Клаузевиц, наставляя будущих завоевателей, утверждает, что «война не начинается, – или, во всяком случае, не следует, действуя разумно, начинать ее, – пока не будет установлено», к чему она приведет и какие цели следует ставить непосредственно во время боевых действий.
Немецкий генерал – теоретик, но не философ. Ему далеко до его соотечественника Фридриха Ницше, сочинившего книгу «Так говорил Заратустра» ( главный ее персонаж – персидский пророк ). Это произведение всё ещё популярно, однако рассуждения Ницше о войне вплетены во все его книги. «Мы должны скрепя сердце выставить жестоко звучащую истину, что рабство принадлежит к сущности культуры: разумеется, это – истина, не оставляющая никакого сомнения относительно абсолютной ценности существования личности. Как произошел раб, слепой крот культуры? Греки проговорились об этом в своем правовом инстинкте, который в здравой полноте их цивилизованности и гуманности не переставал возвещать из медных уст следующие слова: «Победителю принадлежит побежденный с женой, детьми, всем имуществом. Сила дает первое право, и нет права, которое в своей основе не являлось бы присвоением, узурпацией, насилием».

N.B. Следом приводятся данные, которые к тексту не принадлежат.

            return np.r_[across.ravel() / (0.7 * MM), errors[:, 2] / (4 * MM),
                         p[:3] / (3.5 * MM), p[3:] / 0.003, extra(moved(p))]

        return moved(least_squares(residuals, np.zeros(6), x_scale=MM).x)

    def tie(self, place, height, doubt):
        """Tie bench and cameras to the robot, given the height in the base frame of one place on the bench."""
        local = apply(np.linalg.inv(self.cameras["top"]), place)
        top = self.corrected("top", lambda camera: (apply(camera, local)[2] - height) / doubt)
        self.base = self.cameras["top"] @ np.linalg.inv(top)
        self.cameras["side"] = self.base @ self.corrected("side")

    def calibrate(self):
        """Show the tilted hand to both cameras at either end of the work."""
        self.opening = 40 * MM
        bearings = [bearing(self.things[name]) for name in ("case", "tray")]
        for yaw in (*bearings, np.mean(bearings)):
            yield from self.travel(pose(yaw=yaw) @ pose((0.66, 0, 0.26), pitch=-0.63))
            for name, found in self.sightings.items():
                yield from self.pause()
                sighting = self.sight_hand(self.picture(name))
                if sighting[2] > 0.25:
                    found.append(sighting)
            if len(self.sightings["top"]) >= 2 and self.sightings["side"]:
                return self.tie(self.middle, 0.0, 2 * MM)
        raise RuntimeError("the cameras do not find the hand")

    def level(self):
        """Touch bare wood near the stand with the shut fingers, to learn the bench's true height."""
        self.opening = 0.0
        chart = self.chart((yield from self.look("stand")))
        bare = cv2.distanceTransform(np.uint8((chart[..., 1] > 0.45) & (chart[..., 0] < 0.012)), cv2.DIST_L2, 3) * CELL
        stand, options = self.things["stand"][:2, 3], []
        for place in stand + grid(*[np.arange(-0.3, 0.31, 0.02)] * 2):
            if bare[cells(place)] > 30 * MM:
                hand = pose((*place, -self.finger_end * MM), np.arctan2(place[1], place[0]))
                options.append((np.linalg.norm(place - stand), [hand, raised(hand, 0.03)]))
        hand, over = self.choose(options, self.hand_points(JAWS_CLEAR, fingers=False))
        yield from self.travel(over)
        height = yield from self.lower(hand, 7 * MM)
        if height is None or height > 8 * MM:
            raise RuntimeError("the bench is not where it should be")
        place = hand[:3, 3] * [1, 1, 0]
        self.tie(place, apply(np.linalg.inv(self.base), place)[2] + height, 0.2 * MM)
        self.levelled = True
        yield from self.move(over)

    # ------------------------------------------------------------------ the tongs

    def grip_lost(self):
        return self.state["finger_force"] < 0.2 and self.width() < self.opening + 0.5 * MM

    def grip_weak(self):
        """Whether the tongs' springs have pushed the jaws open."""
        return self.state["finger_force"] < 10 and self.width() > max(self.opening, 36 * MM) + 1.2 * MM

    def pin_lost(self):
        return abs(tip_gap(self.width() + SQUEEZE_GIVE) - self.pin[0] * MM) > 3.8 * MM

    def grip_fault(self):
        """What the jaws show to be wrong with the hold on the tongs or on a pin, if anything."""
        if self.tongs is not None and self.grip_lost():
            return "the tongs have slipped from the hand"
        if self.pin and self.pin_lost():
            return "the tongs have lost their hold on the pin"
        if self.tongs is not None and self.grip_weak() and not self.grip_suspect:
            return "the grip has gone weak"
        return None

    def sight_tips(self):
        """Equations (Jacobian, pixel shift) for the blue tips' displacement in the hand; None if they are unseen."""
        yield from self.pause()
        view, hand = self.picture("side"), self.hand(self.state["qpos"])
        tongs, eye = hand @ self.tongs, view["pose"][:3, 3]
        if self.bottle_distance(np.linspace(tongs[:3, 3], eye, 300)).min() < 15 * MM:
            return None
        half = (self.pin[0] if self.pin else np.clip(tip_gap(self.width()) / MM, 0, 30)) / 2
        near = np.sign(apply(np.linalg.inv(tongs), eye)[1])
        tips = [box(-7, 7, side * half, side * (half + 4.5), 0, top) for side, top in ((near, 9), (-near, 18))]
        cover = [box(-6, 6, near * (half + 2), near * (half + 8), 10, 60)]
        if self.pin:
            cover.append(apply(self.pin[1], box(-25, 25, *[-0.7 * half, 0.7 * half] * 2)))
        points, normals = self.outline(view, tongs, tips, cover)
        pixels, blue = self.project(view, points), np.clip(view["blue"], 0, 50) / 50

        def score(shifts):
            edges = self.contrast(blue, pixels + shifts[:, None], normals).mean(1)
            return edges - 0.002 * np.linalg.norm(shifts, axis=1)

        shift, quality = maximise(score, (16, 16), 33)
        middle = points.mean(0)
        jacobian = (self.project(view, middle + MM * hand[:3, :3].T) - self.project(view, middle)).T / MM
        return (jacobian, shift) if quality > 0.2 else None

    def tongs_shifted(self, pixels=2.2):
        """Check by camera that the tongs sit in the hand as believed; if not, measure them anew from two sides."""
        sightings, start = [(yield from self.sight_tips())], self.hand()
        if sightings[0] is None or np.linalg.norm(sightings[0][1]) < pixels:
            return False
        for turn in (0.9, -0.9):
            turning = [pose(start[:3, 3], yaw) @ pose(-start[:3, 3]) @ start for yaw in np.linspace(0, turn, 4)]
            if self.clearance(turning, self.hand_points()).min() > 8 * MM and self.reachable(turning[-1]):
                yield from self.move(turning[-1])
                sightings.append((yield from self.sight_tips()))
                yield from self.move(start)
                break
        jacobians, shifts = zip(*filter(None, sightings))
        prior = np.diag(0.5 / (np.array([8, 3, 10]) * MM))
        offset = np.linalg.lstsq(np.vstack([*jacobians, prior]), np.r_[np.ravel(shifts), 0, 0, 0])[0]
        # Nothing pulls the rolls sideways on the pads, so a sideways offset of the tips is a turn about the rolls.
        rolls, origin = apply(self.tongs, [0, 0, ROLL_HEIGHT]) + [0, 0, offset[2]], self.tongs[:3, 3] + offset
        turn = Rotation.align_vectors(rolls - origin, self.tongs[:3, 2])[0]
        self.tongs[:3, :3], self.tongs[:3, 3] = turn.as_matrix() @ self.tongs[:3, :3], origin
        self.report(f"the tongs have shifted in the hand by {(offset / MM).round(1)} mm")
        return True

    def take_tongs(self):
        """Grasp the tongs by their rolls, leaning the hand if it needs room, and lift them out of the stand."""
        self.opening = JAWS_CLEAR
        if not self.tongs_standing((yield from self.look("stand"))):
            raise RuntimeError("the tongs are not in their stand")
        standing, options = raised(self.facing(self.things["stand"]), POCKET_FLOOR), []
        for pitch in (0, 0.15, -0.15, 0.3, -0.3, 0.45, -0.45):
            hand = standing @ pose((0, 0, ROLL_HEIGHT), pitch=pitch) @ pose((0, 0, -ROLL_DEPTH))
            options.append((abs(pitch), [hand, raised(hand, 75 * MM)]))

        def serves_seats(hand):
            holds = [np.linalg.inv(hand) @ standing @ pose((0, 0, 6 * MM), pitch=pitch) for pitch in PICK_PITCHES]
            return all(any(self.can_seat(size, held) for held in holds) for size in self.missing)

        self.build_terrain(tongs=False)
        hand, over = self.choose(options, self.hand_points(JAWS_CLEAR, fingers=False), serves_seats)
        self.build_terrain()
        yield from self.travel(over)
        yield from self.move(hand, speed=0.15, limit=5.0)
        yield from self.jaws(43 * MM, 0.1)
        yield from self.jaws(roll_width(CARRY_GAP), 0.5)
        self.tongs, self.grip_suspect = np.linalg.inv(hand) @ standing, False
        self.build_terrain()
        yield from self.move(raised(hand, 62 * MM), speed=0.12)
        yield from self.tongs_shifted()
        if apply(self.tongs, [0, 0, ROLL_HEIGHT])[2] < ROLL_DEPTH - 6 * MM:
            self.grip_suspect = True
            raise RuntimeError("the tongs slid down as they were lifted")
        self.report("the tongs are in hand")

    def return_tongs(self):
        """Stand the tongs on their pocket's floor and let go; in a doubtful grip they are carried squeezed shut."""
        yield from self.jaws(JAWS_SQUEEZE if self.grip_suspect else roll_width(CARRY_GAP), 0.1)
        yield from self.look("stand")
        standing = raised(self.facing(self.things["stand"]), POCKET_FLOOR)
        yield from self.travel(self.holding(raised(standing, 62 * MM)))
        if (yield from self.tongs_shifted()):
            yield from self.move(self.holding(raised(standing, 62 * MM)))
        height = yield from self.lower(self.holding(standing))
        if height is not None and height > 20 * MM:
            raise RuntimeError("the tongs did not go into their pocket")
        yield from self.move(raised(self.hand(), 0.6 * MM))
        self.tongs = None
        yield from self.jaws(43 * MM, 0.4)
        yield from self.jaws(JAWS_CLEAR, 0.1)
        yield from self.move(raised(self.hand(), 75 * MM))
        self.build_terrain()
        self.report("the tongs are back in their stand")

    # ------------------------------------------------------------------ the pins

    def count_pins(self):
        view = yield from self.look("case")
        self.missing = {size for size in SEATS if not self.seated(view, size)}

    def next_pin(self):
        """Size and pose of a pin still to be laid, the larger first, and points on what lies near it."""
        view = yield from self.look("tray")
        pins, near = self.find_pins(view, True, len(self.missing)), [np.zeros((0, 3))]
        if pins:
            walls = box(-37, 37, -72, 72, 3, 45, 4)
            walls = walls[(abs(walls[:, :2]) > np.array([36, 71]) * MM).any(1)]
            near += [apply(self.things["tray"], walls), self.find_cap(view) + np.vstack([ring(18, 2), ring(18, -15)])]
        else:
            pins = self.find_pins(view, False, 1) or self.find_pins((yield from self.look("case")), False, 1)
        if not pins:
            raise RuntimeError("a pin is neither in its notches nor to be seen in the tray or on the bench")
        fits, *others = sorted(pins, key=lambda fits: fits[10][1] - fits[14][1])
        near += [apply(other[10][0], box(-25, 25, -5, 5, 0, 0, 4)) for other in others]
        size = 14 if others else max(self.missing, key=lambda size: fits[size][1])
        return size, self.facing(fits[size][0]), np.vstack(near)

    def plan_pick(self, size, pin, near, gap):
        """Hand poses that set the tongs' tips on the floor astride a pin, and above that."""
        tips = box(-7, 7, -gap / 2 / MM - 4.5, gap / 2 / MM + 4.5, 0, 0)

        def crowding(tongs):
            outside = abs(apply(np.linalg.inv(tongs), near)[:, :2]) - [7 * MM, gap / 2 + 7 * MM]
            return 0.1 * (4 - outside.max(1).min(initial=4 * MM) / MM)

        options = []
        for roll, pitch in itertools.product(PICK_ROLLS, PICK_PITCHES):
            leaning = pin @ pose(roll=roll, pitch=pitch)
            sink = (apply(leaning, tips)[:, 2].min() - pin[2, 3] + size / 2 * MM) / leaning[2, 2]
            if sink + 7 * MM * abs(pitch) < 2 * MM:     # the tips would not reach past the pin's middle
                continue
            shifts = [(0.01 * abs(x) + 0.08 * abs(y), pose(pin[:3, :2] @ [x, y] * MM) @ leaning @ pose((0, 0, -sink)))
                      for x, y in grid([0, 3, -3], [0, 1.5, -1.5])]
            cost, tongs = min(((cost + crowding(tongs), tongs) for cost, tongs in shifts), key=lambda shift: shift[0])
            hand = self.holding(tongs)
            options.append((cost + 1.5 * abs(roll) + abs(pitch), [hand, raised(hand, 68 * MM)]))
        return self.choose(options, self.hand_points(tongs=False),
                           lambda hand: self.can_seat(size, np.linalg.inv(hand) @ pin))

Рассуждая о «страхе войны», Ницше утверждает, что «война для государства – такая же необходимость, как раб для общества». Она «победителя оглупляет, а побежденного – озлобляет», а для культуры война – «состояние сна или зимней спячки, человек выходит из нее более сильным и для хороших дел, и для плохих». Ницше поучает: «Любите мир как средство к новым войнам. И притом короткий мир – больше, чем долгий. Вы говорите, что правое дело освящает даже войну? Я говорю вам: добрая война освящает всякую цель. Война и мужество совершили больше великих дел, чем любовь к ближнему. Не ваша жалость, а ваша храбрость спасала доселе несчастных. Итак, живите жизнью повиновения и войны! Что толку в долгой жизни».
Ницше объявляет европейскую мораль «азиатским изобретением» и утверждает, что «эксплуатация не является принадлежностью испорченного или несовершенного и примитивного общества: она входит в сущность всего живого как основная органическая функция, она есть следствие подлинной воли к власти, которая именно и есть воля жизни». Он убежден, что «сама жизнь по существу своему есть присваивание, нанесение вреда, подавление чуждого и более слабого, угнетение, суровость, насильственное навязывание собственных форм, аннексия и, по меньшей мере, эксплуатация».
Апологет войны, отвергающий ценность каждой человеческой жизни, в конце концов угодил в психиатрическую клинику, сердобольная мать забрала его, а спустя десять лет он превратился в параличную куклу, лишенную подвижности и осмысления окружающей действительности. Ницше похоронили под стенами старинной церкви в деревне Реккен, где он родился, рядом с его матерью и сестрой. Обустроили современную могилу, окружив ее тремя скульптурами. Меня больше всего поражают два голых каменных Ницше с торчащей бородкой, стыдливо прикрывающих шляпами обнаженные чресла. Оба упираются ногами в миниатюрные постаменты и взирают на своего третьего соседа: в отличие от них, он облачен в пальто и держит шляпу в опущенной левой руке. В общем, жалкое зрелище.
Русский этнограф, антрополог, биолог и путешественник Николай Миклухо-Маклай, живший в одно время с Ницше, не был философом, рассуждал о войне образно: «Если смотреть на жизнь людей, абстрагируясь, она вся состоит из непрерывной гонки добра и зла. Предположим, бегут они по садовой дорожке, стараясь опередить друг друга. И вот на их пути большая цветочная клумба, во всю ширину дорожки. Добро, зная, что цветы – прекрасное и потому ломать их кощунственно, замедлит бег и найдет способ клумбу обойти. Зло, безнравственное по сути, прекрасное не остановит, оно помчится прямиком через клумбу, круша цветы, и добро окажется позади, отстанет. Но только на какое-то время. Первенство зла в беге наперегонки иллюзорно, точнее скоротечно. Будь иначе, жизнь рано или поздно прекратилась бы. Однако она продолжается, всё совершенствуясь, уже многие-многие тысячелетия, и пределы её вряд ли можно предугадать, поскольку побеждает всегда изначально целесообразное, то есть, как свидетельствует вся история человечества, не разрушение, а созидание, любовь, олицетворяемая в прекрасном и лежащая в основе всего живого. Надолго утвердиться вместо добра зло не может потому, что у него нет естественного начала, нет той целесообразности, какой наполнены все законы движения во Вселенной».